How MEDIACAP SA (WSE:MCP) Delivered A Better ROE Than Its Industry

With an ROE of 12.45%, MEDIACAP SA (WSE:MCP) outpaced its own industry which delivered a less exciting 11.26% over the past year. While the impressive ratio tells us that MCP has made significant profits from little equity capital, ROE doesn’t tell us if MCP has borrowed debt to make this happen. Today, we’ll take a closer look at some factors like financial leverage to see how sustainable MCP’s ROE is. Check out our latest analysis for MEDIACAP

What you must know about ROE

Firstly, Return on Equity, or ROE, is simply the percentage of last years’ earning against the book value of shareholders’ equity. An ROE of 12.45% implies PLN0.12 returned on every PLN1 invested. While a higher ROE is preferred in most cases, there are several other factors we should consider before drawing any conclusions.

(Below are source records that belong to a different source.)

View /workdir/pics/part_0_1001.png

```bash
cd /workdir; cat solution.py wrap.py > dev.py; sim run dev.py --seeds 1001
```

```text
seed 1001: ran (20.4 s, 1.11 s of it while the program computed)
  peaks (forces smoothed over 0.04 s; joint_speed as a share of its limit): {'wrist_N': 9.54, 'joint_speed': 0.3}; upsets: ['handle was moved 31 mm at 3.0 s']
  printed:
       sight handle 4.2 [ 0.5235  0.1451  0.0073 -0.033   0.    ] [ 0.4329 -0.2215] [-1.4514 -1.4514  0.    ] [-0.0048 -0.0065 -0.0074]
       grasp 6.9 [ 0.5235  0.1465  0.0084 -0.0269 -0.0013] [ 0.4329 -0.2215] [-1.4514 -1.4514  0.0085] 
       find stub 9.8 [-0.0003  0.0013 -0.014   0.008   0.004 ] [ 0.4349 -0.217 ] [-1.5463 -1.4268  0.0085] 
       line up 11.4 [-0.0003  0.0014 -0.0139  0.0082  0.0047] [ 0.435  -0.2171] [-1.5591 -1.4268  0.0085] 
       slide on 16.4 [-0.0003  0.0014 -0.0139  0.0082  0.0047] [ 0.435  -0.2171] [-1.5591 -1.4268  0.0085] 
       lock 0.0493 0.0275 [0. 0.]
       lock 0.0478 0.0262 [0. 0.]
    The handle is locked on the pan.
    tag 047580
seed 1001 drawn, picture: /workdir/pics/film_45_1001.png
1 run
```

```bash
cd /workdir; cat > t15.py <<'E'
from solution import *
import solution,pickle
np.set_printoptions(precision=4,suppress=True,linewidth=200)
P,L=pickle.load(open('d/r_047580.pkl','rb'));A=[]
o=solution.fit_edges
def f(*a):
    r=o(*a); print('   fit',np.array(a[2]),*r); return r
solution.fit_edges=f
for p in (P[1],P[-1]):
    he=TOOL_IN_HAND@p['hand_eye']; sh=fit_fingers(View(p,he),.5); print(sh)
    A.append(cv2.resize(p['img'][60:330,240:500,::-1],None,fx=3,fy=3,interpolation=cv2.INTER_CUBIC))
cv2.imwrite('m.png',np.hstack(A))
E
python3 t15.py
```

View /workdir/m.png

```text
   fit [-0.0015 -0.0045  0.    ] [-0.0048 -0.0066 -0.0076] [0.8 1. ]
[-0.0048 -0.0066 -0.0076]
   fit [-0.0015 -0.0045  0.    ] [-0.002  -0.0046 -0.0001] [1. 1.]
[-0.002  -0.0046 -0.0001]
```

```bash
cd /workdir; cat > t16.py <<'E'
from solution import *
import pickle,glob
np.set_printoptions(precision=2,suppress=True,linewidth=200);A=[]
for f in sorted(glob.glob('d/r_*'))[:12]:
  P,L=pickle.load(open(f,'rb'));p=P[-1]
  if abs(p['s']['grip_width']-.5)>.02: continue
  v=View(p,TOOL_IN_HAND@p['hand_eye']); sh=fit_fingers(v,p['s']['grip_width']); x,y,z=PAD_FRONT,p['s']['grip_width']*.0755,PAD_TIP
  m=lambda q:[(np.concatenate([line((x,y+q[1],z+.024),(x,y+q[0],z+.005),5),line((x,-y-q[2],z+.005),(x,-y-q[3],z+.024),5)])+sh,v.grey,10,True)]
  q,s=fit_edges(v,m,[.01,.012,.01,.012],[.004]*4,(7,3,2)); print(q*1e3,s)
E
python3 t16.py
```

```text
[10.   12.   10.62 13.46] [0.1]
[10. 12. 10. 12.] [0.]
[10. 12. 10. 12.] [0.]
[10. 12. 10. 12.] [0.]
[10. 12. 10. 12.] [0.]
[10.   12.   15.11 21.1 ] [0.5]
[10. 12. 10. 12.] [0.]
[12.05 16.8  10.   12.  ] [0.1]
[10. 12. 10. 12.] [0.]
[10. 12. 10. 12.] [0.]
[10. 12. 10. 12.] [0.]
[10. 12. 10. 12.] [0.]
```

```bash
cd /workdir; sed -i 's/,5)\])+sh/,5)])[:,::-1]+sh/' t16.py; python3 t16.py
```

Return on Equity = Net Profit ÷ Shareholders Equity

Returns are usually compared to costs to measure the efficiency of capital. MEDIACAP’s cost of equity is 8.67%. Given a positive discrepancy of 3.79% between return and cost, this indicates that MEDIACAP pays less for its capital than what it generates in return, which is a sign of capital efficiency. ROE can be dissected into three distinct ratios: net profit margin, asset turnover, and financial leverage. This is called the Dupont Formula:

Dupont Formula

ROE = profit margin × asset turnover × financial leverage

ROE = (annual net profit ÷ sales) × (sales ÷ assets) × (assets ÷ shareholders’ equity)

ROE = annual net profit ÷ shareholders’ equity

WSE:MCP Last Perf Apr 17th 18
WSE:MCP Last Perf Apr 17th 18

The first component is profit margin, which measures how much of sales is retained after the company pays for all its expenses. Asset turnover shows how much revenue MEDIACAP can generate with its current asset base. And finally, financial leverage is simply how much of assets are funded by equity, which exhibits how sustainable the company’s capital structure is. Since financial leverage can artificially inflate ROE, we need to look at how much debt MEDIACAP currently has. The debt-to-equity ratio currently stands at a low 11.74%, meaning the above-average ROE is due to its capacity to produce profit growth without a huge debt burden.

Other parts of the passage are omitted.